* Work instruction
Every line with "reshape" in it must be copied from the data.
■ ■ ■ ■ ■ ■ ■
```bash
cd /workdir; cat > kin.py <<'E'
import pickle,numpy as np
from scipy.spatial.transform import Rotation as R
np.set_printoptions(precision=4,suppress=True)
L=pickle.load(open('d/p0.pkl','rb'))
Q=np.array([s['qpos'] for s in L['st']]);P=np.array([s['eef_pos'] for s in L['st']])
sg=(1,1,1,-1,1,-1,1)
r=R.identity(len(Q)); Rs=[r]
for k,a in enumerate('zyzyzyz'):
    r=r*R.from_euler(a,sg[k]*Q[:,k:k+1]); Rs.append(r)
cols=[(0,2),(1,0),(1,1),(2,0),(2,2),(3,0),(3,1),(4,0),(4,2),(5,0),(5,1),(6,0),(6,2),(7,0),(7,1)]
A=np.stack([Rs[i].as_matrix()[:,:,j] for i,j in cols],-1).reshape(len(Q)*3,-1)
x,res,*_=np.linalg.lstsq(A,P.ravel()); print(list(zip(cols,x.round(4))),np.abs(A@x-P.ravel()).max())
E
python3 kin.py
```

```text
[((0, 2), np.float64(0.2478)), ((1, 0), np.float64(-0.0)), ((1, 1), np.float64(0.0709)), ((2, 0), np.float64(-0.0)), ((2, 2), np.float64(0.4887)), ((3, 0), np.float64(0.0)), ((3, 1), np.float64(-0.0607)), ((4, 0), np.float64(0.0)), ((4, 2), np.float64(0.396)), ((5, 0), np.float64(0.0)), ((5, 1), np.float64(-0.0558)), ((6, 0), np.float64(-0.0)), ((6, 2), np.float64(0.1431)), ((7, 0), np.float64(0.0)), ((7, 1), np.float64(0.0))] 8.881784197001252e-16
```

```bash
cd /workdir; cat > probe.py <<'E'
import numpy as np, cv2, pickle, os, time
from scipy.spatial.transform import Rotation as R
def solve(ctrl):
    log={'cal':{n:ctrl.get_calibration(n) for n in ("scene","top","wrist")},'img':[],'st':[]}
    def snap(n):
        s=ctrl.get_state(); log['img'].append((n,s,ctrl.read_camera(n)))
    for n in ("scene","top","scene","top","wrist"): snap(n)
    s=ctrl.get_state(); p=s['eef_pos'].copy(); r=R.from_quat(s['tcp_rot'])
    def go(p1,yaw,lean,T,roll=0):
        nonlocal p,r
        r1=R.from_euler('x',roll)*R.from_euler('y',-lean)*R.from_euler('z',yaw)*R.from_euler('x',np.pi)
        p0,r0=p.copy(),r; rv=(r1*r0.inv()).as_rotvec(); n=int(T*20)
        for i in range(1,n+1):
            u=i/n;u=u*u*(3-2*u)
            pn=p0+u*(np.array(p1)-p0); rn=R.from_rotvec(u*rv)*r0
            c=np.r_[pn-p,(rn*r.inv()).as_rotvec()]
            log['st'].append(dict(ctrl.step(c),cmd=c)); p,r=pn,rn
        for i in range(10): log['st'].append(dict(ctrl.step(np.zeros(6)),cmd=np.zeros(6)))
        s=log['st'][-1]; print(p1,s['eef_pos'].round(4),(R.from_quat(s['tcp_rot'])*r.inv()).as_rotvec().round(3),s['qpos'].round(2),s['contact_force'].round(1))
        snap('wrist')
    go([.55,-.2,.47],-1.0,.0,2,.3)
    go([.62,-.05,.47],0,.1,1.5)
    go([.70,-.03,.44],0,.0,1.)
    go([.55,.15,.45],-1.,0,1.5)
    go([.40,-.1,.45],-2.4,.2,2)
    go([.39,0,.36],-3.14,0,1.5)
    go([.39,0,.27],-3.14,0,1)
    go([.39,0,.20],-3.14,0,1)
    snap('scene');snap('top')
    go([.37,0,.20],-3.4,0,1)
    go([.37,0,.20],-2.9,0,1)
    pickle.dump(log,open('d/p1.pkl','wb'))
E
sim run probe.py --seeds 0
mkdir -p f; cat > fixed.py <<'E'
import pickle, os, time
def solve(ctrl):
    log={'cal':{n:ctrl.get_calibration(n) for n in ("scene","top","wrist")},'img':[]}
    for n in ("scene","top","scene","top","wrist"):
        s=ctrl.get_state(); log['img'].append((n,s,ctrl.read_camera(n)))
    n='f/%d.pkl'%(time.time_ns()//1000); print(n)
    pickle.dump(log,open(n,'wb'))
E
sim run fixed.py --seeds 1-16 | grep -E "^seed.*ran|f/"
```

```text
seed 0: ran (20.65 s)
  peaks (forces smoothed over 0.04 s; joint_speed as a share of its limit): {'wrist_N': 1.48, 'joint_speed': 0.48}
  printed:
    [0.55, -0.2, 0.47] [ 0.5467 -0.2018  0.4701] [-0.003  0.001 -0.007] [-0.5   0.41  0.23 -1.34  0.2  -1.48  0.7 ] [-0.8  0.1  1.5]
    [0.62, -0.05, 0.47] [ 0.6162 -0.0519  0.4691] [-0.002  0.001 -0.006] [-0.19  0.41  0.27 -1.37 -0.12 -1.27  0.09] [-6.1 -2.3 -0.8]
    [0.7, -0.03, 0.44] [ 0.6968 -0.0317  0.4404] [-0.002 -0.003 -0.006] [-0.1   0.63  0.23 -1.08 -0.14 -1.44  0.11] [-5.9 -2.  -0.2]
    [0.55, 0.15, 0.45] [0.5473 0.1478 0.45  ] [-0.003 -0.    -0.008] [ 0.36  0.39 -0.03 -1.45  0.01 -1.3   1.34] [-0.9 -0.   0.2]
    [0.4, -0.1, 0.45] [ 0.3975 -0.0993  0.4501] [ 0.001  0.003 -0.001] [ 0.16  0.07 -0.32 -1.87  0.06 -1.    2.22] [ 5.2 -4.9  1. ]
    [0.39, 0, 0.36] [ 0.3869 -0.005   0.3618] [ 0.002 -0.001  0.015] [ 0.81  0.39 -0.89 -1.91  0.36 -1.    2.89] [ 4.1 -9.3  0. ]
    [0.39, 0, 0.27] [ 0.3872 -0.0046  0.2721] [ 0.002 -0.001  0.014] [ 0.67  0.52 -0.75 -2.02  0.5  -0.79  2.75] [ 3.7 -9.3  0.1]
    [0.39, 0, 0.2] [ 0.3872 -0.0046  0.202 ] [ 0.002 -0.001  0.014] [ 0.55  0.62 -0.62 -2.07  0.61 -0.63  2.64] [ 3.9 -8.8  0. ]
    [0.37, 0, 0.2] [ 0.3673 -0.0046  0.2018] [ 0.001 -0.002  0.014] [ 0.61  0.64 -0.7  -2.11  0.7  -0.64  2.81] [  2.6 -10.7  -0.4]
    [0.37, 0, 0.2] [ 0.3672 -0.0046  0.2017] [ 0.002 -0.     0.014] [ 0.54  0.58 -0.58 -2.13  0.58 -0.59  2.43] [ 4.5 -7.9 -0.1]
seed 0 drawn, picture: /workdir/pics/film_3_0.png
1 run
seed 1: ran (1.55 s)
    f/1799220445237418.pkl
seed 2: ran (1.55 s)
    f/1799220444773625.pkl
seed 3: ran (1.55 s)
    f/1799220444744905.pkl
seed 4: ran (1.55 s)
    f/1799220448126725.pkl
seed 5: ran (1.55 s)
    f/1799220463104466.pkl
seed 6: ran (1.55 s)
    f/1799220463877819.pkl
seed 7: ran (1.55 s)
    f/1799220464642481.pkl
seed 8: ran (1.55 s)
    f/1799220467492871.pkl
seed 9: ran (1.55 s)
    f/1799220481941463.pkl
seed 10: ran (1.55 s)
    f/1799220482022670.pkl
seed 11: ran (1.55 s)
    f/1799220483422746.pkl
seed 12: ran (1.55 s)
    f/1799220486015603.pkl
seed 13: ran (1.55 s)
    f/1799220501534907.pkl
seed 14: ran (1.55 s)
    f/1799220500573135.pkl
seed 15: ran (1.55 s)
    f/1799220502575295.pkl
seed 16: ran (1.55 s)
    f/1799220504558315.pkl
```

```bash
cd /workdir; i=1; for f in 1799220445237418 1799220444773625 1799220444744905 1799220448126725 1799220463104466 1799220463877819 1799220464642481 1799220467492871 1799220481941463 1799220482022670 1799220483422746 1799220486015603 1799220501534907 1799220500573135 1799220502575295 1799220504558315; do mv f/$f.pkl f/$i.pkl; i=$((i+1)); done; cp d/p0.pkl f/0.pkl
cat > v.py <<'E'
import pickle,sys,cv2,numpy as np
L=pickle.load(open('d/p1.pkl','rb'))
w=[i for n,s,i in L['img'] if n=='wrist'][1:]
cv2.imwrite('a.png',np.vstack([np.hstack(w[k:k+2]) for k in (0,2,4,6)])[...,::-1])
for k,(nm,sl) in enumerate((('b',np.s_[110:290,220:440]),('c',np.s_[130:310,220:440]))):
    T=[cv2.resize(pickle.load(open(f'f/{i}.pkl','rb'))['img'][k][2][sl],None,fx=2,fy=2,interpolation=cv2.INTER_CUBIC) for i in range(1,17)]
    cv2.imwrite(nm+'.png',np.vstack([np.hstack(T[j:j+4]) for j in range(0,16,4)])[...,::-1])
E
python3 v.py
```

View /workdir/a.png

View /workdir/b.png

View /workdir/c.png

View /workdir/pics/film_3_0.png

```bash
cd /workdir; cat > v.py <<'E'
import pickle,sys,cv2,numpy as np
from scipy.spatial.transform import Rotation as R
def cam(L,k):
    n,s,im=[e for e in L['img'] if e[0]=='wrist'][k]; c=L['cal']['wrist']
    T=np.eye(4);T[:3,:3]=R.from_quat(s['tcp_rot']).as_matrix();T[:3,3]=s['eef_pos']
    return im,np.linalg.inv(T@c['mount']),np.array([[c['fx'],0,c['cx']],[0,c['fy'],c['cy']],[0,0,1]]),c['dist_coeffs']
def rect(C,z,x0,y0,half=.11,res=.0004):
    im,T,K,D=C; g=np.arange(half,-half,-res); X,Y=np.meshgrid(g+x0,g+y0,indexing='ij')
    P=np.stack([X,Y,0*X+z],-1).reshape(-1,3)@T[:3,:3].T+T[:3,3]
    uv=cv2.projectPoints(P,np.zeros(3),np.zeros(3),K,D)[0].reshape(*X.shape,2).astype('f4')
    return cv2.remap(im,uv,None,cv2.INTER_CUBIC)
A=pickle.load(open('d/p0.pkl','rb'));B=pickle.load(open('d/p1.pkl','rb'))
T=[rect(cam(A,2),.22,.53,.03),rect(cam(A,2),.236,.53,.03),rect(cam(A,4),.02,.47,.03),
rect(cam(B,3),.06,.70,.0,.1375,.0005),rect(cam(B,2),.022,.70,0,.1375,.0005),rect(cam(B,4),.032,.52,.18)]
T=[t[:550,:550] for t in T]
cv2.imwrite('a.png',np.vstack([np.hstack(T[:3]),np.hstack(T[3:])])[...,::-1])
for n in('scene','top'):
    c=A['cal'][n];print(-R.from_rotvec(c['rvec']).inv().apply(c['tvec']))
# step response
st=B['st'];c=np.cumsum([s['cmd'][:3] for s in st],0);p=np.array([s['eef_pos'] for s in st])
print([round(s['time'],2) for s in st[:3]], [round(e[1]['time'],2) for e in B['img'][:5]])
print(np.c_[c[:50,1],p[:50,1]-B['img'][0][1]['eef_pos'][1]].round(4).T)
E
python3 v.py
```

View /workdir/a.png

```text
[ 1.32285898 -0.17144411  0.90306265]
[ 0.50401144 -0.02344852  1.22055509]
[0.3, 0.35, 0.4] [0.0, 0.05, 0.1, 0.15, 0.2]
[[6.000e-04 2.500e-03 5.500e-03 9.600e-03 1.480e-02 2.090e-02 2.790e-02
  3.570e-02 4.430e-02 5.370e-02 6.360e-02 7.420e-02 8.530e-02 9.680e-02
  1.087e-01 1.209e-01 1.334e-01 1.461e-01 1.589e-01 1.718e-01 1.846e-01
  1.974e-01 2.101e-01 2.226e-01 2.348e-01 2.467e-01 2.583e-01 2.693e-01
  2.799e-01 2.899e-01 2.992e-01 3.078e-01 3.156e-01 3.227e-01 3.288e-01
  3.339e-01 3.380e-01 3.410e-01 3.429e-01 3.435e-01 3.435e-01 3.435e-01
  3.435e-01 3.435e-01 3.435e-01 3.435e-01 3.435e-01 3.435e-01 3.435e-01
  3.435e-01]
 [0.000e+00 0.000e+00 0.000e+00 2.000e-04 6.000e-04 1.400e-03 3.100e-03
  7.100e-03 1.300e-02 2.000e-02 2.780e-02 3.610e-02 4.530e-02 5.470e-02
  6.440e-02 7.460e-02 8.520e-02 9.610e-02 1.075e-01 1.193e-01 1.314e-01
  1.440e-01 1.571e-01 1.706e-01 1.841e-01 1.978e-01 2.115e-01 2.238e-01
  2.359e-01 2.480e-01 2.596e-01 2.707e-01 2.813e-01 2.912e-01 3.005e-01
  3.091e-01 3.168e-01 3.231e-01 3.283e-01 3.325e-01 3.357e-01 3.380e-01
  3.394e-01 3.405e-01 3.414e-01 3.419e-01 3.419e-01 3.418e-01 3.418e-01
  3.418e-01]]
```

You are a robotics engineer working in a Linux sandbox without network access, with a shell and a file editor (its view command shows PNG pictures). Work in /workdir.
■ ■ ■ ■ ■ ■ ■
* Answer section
A=np.stack([Rs[i].as_matrix()[:,:,j] for i,j in cols],-1).reshape(len(Q)*3,-1)
    P=np.stack([X,Y,0*X+z],-1).reshape(-1,3)@T[:3,:3].T+T[:3,3]
    uv=cv2.projectPoints(P,np.zeros(3),np.zeros(3),K,D)[0].reshape(*X.shape,2).astype('f4')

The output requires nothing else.